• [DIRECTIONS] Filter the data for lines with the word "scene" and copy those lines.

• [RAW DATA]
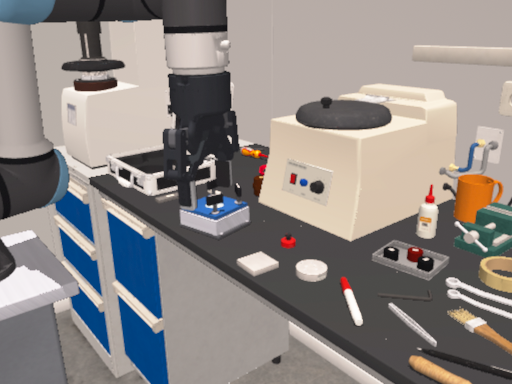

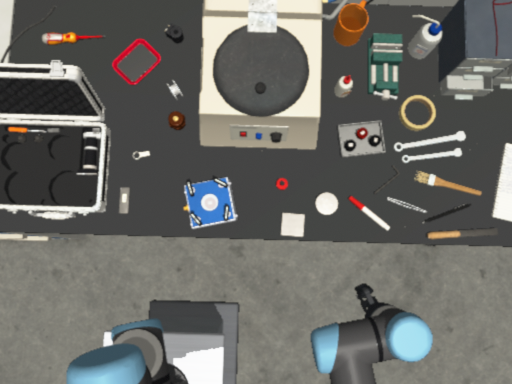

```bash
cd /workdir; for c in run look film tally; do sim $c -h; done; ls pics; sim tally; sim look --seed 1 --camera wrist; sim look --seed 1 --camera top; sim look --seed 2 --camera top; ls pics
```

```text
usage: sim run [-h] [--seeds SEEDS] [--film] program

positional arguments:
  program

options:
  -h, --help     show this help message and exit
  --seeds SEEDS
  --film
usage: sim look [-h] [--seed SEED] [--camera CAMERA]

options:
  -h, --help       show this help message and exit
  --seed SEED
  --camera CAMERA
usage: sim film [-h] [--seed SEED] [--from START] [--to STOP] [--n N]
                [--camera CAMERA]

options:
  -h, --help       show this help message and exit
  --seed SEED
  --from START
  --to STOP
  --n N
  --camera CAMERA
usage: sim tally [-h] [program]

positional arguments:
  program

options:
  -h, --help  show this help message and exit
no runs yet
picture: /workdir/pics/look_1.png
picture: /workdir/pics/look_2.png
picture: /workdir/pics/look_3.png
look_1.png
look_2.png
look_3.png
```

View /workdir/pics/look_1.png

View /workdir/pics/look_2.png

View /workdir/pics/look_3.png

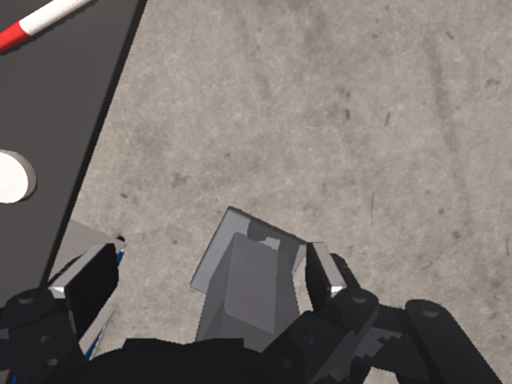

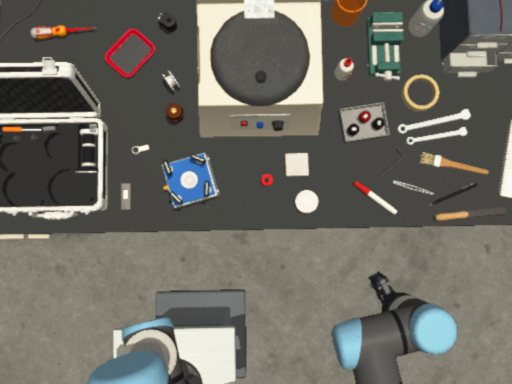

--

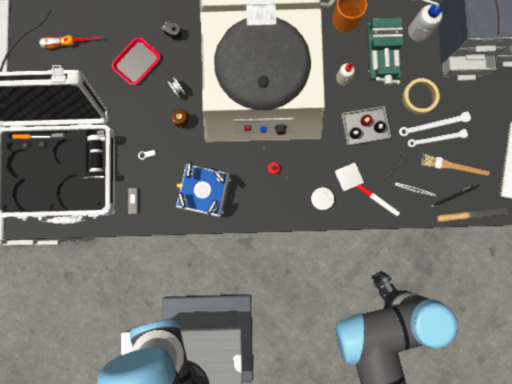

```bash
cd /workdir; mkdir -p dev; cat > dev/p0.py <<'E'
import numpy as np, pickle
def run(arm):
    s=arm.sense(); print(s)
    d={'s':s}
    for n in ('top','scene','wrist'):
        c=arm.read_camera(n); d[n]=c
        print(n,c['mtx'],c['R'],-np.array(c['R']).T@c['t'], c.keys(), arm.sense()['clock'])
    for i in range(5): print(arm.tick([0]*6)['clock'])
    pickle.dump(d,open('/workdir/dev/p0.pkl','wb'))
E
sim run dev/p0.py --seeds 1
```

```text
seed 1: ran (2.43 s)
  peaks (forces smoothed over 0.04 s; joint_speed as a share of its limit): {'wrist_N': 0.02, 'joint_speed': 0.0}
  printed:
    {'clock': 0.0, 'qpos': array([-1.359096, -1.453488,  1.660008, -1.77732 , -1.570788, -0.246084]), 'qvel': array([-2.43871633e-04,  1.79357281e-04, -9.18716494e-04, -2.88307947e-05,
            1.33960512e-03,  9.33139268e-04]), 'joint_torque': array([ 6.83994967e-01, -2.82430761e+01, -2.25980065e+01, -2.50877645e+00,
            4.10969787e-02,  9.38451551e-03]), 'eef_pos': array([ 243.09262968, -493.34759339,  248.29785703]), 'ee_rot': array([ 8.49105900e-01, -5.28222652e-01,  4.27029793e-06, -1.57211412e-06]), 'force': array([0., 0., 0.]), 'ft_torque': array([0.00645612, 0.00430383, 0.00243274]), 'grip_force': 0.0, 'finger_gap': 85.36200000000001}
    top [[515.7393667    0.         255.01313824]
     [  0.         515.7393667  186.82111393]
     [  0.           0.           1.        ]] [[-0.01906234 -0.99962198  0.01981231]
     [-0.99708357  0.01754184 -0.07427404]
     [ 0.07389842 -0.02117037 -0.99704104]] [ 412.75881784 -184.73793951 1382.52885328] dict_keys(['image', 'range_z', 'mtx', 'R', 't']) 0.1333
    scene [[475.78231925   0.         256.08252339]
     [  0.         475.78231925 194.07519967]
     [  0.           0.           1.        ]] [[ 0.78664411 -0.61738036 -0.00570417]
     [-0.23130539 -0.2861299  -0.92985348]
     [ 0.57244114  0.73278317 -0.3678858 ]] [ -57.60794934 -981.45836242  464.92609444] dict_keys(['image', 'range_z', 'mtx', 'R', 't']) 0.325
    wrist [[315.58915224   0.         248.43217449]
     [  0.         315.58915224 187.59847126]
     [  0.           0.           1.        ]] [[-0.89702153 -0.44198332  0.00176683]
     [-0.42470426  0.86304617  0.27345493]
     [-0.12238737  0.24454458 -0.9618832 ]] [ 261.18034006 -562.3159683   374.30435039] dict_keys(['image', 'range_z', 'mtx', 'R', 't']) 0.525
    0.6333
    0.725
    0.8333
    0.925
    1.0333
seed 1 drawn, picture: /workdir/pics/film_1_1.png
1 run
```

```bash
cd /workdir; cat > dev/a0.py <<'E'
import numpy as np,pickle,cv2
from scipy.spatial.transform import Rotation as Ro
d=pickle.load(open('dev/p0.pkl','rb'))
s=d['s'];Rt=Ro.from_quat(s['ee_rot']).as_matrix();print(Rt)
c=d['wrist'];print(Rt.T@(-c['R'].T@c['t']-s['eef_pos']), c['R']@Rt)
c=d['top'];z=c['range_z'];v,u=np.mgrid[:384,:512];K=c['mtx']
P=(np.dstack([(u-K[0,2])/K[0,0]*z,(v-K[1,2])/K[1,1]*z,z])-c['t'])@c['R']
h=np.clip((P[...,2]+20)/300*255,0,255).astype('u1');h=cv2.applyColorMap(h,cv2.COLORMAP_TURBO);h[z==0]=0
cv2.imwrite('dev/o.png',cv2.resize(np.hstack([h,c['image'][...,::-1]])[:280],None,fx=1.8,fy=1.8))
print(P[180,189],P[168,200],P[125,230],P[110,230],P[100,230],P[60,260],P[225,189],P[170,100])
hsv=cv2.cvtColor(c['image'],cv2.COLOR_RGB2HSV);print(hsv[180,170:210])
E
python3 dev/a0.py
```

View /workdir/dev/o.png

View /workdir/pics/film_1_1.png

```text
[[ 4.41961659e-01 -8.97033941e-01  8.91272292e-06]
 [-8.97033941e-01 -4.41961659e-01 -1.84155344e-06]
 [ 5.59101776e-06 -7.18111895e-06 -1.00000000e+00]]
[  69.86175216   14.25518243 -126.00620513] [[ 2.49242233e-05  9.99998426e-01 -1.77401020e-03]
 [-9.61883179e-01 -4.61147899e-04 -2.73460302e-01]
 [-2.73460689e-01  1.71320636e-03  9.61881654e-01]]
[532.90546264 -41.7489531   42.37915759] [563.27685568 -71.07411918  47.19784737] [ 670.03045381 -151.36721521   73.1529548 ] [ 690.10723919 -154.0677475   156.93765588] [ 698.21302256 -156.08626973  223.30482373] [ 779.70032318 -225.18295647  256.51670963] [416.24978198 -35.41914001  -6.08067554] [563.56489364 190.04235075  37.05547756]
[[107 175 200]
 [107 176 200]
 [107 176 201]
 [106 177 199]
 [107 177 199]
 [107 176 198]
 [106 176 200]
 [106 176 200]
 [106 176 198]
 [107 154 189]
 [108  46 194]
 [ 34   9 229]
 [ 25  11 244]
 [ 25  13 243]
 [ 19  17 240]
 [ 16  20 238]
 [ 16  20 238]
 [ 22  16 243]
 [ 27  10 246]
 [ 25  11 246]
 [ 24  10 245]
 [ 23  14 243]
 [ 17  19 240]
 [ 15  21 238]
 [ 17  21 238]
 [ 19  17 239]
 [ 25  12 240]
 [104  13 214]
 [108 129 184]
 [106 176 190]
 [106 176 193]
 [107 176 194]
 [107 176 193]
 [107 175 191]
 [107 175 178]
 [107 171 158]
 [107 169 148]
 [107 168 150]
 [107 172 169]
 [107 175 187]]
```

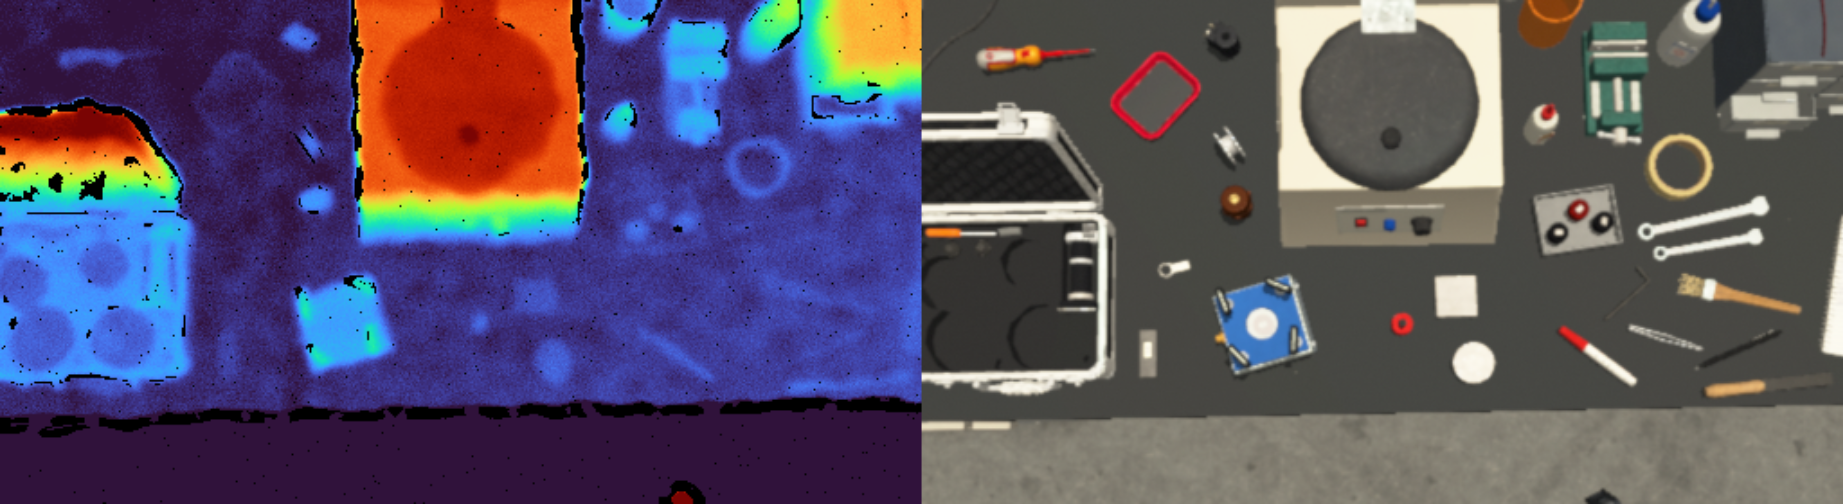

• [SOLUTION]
    for n in ('top','scene','wrist'):
    scene [[475.78231925   0.         256.08252339]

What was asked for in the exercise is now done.